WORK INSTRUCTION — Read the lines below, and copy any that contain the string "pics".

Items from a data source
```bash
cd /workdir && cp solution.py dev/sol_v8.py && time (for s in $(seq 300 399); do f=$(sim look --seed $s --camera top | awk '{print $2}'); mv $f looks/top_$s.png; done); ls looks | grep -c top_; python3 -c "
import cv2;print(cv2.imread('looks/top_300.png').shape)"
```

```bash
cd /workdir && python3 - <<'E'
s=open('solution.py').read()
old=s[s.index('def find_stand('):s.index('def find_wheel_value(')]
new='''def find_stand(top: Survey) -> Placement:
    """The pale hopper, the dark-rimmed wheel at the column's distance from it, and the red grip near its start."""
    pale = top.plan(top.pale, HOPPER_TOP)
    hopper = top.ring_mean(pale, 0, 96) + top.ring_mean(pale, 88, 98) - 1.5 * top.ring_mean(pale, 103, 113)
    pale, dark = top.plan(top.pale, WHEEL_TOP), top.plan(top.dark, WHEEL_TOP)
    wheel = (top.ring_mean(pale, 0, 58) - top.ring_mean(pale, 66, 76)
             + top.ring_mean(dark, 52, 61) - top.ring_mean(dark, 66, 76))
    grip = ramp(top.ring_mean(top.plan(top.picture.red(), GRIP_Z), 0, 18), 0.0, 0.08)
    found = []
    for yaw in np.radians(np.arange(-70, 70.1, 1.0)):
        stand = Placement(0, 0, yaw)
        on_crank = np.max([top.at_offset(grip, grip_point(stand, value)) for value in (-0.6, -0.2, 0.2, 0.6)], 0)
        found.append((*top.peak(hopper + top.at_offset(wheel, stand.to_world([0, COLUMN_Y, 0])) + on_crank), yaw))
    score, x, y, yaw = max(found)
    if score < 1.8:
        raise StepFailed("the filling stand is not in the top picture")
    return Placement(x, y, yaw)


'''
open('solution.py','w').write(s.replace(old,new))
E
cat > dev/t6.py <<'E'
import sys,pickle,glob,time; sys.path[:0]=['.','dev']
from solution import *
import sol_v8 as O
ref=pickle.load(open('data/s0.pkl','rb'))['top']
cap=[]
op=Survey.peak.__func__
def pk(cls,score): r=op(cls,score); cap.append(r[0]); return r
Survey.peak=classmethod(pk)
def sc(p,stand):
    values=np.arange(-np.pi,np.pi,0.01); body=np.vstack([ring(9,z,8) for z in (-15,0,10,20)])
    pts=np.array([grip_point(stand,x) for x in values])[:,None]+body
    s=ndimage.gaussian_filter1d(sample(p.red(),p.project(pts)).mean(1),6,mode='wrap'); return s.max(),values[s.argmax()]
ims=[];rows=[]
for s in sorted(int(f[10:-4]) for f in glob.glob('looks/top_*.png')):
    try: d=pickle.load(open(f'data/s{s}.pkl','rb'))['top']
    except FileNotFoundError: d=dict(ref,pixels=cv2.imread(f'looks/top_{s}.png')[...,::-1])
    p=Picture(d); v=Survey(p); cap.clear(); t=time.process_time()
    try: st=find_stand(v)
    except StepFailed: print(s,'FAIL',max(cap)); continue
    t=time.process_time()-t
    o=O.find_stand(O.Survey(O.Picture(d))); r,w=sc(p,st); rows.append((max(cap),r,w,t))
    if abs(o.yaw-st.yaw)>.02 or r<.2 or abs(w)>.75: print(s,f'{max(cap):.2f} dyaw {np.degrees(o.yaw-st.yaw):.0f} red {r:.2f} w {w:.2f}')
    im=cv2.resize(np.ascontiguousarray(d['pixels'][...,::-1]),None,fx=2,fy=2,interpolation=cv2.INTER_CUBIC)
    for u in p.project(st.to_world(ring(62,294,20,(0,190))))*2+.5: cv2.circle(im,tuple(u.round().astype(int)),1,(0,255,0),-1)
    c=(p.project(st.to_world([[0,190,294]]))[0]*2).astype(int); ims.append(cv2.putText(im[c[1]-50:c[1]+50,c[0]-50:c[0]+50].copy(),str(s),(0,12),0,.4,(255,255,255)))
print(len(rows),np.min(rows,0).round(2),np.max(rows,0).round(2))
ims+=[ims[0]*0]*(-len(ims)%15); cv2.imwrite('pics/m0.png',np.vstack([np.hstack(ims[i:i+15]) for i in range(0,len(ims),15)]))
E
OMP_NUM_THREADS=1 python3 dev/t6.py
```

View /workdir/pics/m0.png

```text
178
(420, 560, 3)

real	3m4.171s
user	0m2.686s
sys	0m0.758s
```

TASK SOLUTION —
ims+=[ims[0]*0]*(-len(ims)%15); cv2.imwrite('pics/m0.png',np.vstack([np.hstack(ims[i:i+15]) for i in range(0,len(ims),15)]))
View /workdir/pics/m0.png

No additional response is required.